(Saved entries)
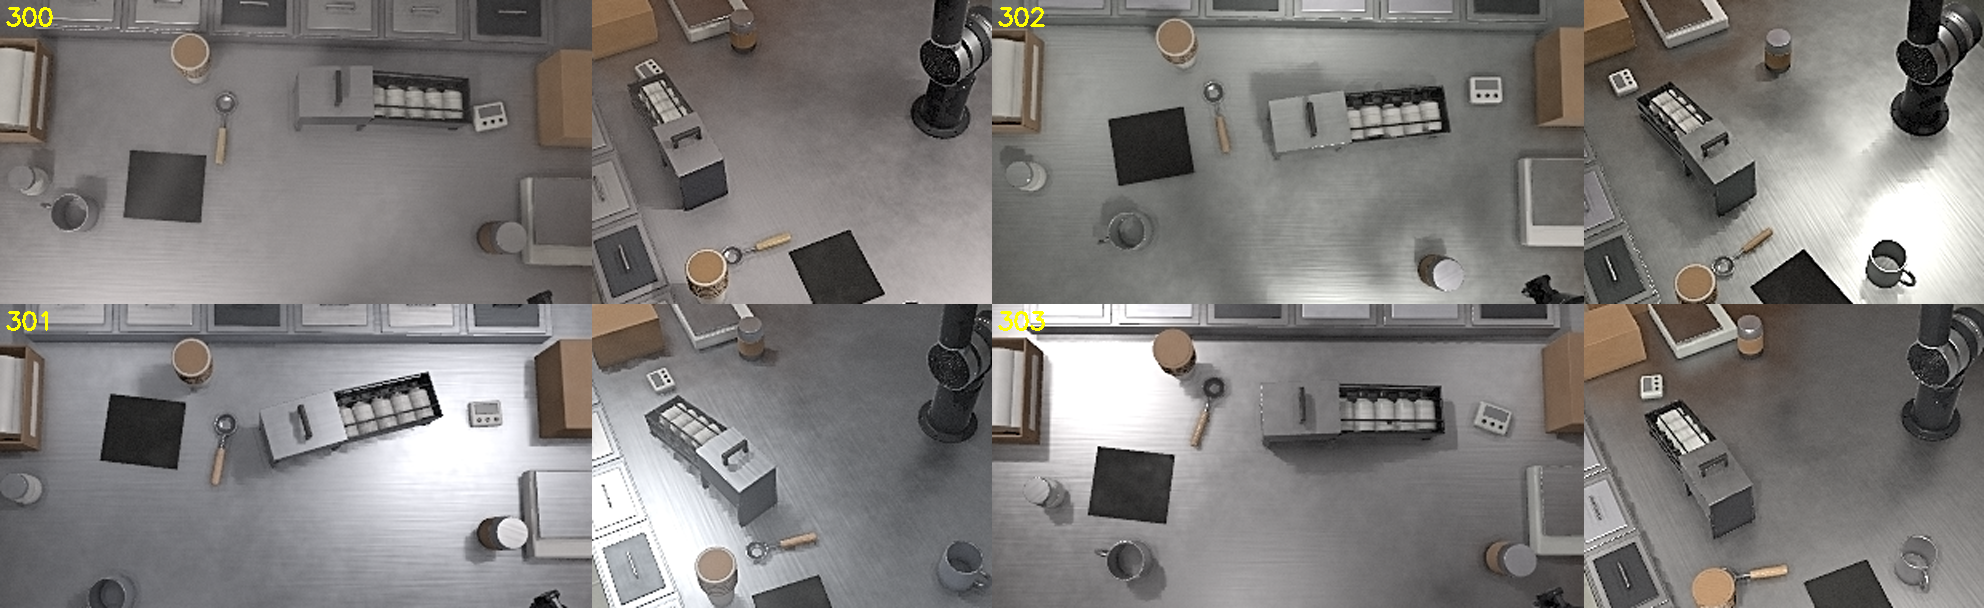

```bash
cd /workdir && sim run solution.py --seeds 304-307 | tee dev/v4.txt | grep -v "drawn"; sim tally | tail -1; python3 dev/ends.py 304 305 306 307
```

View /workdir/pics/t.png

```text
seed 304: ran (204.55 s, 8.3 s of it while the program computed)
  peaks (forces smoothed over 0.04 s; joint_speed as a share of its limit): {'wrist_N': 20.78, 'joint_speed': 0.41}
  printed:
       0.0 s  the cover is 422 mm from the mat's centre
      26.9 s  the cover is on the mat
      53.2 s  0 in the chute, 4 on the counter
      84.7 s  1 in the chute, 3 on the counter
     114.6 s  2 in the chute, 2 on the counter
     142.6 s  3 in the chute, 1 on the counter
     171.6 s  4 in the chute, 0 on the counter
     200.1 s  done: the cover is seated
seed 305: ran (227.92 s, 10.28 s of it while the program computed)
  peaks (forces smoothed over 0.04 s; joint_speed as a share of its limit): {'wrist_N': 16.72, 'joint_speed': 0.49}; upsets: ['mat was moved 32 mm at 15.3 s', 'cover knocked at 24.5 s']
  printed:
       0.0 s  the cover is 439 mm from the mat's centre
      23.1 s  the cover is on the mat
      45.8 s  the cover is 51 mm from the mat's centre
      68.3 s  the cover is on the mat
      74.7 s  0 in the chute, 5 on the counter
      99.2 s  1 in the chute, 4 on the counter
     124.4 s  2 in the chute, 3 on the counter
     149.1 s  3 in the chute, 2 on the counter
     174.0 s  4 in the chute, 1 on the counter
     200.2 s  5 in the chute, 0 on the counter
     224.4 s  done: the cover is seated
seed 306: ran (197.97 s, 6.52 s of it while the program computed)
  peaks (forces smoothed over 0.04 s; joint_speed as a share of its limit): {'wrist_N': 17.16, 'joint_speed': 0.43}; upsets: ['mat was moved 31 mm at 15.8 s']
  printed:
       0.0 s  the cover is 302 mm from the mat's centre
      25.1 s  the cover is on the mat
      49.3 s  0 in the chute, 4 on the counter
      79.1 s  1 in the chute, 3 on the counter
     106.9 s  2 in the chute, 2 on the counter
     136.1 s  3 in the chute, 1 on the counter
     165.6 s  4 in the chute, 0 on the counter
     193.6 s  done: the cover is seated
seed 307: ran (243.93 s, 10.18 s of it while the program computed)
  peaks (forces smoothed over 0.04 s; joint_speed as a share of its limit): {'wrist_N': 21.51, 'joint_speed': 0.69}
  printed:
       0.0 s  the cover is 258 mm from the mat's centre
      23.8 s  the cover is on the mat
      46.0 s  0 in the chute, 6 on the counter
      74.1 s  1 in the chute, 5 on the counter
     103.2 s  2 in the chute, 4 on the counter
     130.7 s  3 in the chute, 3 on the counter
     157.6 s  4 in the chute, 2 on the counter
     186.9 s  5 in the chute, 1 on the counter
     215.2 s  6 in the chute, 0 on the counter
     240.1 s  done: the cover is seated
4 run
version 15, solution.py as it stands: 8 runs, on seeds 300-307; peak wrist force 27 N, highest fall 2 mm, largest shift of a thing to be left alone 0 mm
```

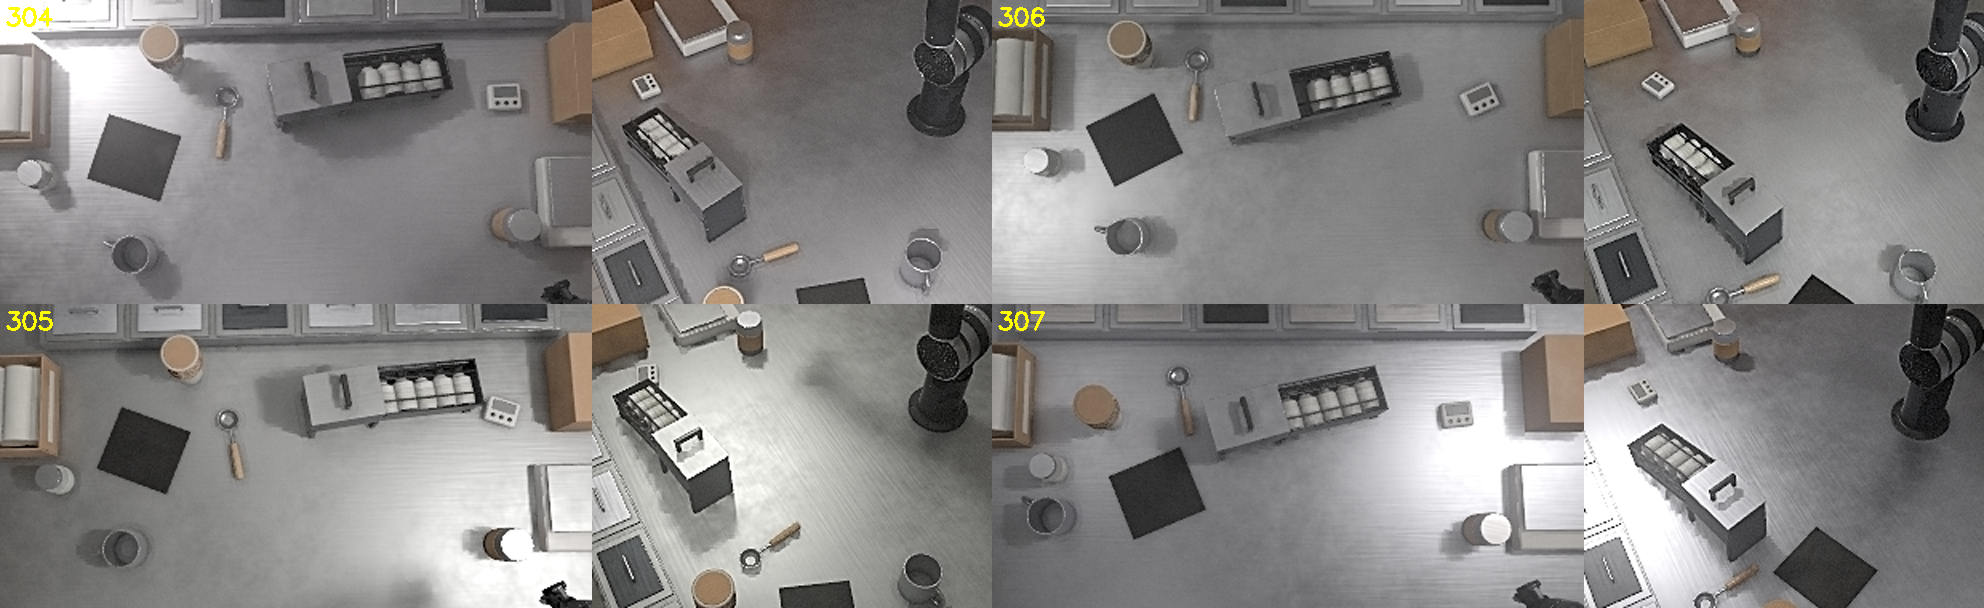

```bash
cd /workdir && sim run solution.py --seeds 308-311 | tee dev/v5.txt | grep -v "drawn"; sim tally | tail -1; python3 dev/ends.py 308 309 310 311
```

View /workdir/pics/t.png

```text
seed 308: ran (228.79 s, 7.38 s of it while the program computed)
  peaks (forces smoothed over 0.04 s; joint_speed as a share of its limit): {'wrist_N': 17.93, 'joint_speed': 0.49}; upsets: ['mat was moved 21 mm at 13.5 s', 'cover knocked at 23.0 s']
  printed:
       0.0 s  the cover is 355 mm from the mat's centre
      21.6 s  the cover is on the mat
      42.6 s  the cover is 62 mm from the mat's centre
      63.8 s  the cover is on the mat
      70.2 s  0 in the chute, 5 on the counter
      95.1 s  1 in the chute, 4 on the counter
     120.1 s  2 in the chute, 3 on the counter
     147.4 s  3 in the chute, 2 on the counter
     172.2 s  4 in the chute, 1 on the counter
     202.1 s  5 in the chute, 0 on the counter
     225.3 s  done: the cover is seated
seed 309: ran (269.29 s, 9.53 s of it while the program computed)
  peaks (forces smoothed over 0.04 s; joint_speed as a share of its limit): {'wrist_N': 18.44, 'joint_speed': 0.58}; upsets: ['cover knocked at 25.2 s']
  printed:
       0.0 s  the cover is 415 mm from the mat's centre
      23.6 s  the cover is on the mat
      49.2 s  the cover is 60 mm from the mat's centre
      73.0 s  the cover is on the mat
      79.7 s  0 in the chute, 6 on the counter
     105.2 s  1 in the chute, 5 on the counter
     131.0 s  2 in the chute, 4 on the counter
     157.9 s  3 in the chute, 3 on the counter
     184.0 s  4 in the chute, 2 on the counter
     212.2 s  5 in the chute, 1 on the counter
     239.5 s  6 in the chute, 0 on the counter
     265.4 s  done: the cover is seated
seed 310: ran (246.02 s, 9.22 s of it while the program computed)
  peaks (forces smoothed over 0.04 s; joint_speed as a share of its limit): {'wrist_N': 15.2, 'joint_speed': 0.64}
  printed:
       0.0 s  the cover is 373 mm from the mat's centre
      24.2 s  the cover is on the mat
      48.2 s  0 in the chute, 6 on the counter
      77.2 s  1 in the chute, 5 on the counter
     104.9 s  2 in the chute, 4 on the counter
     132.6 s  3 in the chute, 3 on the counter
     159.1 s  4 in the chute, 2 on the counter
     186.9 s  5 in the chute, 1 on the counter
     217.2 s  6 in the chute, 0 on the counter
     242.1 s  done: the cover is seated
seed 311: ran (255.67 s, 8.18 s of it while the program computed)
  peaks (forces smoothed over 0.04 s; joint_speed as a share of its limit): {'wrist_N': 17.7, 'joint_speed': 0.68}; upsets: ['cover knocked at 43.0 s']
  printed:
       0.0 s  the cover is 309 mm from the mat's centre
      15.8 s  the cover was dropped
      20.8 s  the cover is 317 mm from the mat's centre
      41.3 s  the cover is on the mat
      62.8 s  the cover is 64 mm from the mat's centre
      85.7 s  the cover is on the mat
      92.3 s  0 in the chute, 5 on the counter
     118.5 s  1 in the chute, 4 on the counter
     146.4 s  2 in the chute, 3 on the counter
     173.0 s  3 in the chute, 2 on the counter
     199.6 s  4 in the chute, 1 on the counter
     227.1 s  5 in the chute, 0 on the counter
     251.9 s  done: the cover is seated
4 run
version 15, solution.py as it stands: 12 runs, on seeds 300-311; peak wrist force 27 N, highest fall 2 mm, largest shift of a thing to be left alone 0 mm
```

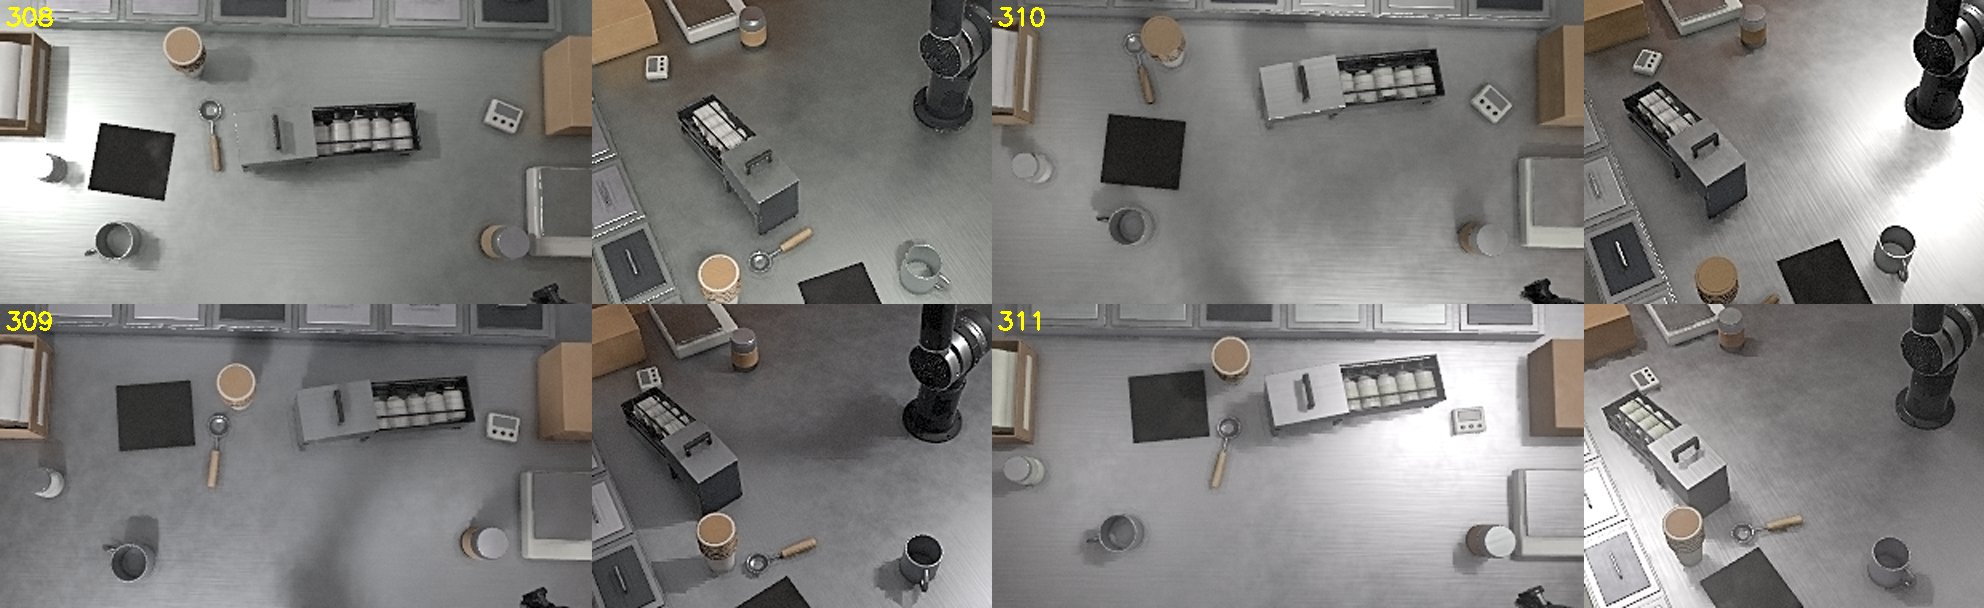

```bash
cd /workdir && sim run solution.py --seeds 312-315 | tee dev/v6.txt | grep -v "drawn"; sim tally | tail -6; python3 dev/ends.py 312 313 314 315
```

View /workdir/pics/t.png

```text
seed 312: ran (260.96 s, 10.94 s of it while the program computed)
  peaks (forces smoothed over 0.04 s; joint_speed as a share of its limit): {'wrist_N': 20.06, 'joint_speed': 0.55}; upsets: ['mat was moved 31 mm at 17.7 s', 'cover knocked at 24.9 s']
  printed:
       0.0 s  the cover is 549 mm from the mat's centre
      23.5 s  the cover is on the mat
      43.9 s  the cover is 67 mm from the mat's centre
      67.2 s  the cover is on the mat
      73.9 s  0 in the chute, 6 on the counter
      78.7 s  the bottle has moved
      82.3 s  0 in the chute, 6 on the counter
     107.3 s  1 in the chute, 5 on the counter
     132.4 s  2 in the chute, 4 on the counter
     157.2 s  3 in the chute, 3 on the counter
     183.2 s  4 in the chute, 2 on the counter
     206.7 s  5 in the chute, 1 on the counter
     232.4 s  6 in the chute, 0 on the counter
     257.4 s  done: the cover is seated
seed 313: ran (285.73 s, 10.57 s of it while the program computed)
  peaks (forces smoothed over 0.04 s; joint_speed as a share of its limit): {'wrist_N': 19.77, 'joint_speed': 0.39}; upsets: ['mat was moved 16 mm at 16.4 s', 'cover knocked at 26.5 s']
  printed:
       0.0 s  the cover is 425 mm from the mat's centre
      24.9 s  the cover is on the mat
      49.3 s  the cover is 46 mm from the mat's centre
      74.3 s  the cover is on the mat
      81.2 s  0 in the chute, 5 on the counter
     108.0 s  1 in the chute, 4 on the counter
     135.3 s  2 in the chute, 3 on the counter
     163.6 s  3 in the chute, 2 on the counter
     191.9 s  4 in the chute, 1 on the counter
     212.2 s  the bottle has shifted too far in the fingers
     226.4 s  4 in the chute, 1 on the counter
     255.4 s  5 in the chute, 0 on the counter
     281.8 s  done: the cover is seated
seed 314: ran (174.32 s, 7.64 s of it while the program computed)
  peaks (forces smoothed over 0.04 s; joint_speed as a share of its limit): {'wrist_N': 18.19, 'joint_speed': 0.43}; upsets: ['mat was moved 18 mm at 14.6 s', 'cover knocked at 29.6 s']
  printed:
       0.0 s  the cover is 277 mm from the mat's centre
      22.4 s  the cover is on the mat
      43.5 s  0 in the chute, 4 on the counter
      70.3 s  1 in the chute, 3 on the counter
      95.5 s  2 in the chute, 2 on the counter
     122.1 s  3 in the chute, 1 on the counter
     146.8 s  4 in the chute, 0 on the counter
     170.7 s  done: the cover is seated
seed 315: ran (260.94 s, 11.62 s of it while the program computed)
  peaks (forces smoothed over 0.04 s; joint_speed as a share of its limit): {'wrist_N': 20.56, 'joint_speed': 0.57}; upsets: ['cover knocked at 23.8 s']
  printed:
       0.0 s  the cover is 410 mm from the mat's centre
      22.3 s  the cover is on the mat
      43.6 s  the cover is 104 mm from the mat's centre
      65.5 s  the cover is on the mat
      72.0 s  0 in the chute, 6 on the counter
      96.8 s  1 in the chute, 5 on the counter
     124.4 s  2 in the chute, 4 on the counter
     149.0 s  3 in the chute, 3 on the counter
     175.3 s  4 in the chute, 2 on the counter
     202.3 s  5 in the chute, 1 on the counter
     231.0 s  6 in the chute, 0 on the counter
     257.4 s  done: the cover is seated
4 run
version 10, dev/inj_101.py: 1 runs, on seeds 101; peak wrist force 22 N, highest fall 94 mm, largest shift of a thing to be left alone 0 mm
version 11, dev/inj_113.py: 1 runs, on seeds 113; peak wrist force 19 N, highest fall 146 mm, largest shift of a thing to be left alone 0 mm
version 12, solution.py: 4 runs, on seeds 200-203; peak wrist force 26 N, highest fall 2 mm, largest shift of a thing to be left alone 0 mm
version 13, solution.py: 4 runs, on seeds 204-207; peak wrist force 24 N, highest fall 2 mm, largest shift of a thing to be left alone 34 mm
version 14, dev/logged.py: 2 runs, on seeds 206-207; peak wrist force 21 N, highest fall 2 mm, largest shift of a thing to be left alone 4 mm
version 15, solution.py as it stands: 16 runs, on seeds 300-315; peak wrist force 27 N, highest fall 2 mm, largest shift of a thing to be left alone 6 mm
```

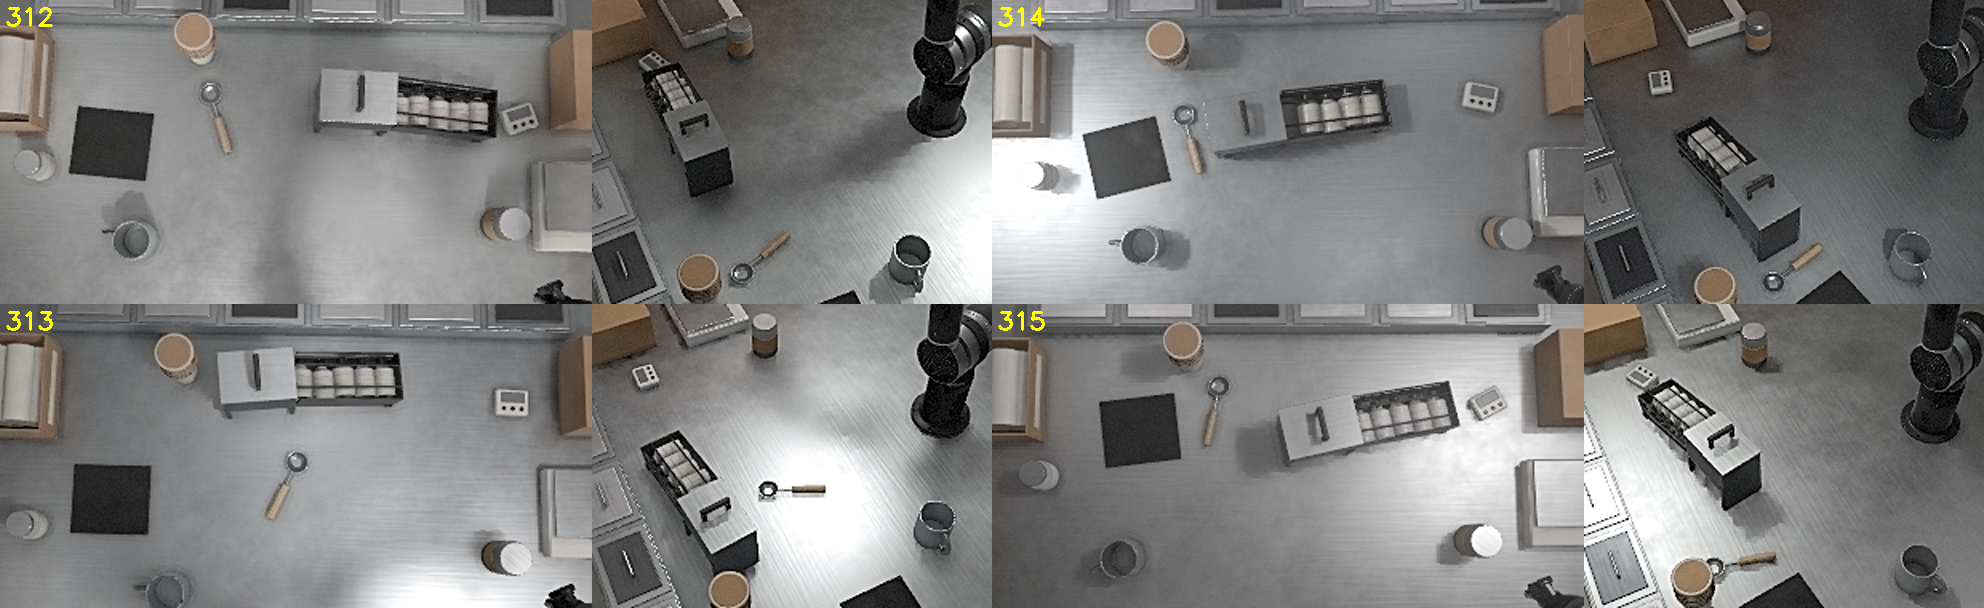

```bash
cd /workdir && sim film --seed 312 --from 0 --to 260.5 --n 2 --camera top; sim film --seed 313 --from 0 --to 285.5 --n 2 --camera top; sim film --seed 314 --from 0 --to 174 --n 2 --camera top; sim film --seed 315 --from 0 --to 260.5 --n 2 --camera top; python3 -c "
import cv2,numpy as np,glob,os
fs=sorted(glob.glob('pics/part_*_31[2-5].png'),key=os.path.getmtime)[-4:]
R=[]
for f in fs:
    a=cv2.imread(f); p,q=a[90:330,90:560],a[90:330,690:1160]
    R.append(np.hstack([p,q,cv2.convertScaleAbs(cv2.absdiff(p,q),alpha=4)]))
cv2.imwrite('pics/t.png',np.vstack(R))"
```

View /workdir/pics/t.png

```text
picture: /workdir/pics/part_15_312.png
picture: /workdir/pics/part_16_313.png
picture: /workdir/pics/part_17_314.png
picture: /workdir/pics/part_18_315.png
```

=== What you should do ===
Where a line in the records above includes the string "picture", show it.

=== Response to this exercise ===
picture: /workdir/pics/part_15_312.png
picture: /workdir/pics/part_16_313.png
picture: /workdir/pics/part_17_314.png
picture: /workdir/pics/part_18_315.png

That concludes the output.